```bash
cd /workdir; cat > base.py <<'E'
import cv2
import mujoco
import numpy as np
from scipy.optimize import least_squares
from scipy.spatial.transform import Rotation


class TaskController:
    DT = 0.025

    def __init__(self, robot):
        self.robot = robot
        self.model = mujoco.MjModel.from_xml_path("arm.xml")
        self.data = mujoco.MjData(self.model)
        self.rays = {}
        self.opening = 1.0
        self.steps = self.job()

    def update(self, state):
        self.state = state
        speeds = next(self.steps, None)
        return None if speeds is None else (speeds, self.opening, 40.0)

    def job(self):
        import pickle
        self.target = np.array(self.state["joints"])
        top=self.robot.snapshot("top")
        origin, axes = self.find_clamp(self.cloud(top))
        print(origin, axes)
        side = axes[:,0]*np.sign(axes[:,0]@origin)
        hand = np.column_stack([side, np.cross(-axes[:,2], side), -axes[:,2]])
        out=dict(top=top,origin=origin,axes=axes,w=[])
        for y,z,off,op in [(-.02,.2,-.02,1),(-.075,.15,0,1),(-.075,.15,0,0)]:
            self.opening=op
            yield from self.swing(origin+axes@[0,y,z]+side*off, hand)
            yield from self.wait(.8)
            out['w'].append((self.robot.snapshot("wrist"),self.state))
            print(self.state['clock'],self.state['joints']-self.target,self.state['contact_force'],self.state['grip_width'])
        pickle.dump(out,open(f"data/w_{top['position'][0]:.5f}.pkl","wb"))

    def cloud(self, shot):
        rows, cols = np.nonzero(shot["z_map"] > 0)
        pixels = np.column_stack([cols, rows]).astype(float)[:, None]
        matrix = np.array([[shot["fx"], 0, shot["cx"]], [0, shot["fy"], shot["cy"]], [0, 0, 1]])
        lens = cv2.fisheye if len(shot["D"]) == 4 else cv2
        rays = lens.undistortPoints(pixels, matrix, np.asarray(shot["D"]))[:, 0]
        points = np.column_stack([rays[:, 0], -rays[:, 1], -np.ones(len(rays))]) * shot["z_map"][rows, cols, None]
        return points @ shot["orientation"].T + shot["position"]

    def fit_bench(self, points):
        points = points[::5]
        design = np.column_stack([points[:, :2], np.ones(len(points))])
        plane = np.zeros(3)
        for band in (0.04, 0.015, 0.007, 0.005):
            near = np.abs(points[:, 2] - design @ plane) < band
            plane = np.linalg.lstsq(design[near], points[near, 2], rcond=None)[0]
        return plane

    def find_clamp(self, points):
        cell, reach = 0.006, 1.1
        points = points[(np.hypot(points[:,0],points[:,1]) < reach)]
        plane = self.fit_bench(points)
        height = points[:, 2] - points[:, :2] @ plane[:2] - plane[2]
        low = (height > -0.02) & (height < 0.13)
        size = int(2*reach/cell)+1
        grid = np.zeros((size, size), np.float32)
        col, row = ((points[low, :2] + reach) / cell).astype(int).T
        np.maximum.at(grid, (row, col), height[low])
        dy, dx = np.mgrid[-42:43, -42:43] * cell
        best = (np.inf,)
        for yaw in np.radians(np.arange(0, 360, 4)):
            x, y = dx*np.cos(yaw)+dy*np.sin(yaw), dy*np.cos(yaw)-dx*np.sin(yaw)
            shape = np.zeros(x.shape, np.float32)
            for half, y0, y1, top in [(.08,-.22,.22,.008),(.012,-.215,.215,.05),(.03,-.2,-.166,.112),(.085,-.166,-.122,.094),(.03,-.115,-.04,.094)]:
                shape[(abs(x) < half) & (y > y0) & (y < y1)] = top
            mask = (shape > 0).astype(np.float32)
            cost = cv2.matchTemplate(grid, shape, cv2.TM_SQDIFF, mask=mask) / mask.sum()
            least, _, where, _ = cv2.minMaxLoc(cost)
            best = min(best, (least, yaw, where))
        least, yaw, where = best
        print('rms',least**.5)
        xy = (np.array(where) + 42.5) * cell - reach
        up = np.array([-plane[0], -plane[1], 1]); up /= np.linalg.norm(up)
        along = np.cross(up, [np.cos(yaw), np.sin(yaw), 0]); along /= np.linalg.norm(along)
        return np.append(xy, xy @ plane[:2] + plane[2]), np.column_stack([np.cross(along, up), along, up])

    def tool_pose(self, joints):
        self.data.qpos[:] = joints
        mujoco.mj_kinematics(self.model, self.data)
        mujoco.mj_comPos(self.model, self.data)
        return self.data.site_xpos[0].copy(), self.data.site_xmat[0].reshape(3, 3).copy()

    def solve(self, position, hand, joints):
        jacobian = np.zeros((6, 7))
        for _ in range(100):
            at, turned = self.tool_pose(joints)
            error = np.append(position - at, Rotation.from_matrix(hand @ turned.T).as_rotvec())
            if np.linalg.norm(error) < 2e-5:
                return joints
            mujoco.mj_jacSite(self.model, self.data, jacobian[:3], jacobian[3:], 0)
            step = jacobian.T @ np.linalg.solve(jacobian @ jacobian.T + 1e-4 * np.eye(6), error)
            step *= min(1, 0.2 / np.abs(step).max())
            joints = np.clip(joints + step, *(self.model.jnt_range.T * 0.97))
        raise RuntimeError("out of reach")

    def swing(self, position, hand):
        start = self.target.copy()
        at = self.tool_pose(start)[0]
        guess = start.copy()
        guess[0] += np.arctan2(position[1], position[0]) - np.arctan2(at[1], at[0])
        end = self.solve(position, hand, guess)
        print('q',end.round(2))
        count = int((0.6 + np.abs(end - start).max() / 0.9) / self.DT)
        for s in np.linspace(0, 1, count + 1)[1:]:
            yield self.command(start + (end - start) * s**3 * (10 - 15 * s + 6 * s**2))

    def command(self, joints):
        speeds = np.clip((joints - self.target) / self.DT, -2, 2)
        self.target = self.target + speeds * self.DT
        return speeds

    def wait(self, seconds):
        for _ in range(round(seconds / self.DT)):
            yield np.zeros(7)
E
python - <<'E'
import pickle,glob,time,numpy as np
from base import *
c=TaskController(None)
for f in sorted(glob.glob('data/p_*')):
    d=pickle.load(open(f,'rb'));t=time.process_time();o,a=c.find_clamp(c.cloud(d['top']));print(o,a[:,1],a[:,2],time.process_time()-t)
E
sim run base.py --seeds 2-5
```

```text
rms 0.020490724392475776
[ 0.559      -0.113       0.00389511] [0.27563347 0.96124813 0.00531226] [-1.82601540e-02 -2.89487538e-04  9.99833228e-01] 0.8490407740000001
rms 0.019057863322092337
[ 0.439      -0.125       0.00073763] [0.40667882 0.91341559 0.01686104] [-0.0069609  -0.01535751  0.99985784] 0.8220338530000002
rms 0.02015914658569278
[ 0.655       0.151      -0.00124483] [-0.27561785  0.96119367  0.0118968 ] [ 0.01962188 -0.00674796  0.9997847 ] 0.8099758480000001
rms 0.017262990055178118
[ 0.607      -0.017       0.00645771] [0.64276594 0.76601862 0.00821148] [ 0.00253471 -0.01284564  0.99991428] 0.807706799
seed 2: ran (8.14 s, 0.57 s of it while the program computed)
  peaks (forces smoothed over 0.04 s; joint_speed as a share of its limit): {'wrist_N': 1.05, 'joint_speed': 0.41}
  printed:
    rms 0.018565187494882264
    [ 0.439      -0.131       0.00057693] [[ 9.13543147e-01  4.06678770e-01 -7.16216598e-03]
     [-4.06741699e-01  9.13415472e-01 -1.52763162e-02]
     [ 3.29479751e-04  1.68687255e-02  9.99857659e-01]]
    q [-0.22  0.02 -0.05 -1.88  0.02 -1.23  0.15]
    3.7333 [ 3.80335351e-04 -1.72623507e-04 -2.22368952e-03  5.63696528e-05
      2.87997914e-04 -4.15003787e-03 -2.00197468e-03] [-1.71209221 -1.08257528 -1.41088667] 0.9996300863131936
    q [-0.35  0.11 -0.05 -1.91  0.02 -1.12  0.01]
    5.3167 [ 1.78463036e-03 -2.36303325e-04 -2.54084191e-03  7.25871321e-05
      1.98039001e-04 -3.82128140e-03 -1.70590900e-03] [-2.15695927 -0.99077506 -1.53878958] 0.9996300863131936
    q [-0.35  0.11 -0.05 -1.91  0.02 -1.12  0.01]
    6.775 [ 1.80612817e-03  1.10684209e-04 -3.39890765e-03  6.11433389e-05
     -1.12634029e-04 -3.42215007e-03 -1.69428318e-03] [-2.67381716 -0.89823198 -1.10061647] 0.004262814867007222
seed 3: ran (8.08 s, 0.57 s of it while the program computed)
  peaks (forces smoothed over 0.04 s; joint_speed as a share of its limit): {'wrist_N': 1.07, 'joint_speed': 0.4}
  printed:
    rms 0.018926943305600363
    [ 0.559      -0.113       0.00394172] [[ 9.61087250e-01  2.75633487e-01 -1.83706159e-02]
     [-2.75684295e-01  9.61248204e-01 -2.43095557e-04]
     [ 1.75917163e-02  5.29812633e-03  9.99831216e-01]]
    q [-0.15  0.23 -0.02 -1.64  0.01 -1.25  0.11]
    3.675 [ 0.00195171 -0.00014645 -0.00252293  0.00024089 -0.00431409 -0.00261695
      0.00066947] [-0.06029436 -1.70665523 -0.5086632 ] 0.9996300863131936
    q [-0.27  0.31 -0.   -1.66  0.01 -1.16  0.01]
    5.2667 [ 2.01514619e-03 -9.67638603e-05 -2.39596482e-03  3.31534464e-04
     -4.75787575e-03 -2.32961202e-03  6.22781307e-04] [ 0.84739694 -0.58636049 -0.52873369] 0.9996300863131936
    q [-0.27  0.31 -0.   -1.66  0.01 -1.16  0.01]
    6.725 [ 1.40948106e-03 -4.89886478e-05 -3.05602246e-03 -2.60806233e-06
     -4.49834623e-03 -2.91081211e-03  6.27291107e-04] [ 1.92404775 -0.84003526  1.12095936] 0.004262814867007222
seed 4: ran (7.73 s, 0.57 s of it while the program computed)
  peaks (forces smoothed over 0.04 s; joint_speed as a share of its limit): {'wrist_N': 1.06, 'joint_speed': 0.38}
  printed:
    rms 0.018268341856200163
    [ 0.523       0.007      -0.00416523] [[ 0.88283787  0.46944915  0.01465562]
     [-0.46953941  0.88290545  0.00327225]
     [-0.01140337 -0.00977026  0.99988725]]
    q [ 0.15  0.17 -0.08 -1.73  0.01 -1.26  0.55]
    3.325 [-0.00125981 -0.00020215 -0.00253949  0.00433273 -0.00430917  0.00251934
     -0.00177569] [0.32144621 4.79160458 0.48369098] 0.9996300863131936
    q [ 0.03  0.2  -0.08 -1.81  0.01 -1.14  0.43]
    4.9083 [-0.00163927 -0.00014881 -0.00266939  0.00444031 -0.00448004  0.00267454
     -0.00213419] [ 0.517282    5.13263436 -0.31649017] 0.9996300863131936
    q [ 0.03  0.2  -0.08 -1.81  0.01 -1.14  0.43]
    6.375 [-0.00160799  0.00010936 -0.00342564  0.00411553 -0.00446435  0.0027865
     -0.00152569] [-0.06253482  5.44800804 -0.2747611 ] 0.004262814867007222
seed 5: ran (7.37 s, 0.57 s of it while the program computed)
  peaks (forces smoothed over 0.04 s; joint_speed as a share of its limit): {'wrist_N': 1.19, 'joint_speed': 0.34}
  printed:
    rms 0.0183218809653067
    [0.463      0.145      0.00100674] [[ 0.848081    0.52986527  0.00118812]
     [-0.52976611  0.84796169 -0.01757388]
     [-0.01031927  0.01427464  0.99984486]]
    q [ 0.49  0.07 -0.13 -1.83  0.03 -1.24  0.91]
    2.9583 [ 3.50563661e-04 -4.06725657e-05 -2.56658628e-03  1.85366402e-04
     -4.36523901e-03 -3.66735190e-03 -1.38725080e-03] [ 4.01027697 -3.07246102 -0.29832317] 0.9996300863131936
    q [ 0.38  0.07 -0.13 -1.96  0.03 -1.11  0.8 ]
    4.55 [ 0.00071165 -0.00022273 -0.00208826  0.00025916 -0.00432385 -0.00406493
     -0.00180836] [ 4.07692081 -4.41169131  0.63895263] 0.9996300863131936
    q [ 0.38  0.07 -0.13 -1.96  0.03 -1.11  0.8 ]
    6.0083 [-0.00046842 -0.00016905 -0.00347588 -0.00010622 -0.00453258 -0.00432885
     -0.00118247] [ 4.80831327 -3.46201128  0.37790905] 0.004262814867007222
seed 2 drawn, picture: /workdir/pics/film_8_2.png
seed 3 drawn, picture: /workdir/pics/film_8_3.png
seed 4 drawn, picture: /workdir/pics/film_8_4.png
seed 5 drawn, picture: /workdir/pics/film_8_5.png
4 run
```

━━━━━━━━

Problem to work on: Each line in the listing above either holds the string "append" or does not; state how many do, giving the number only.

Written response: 3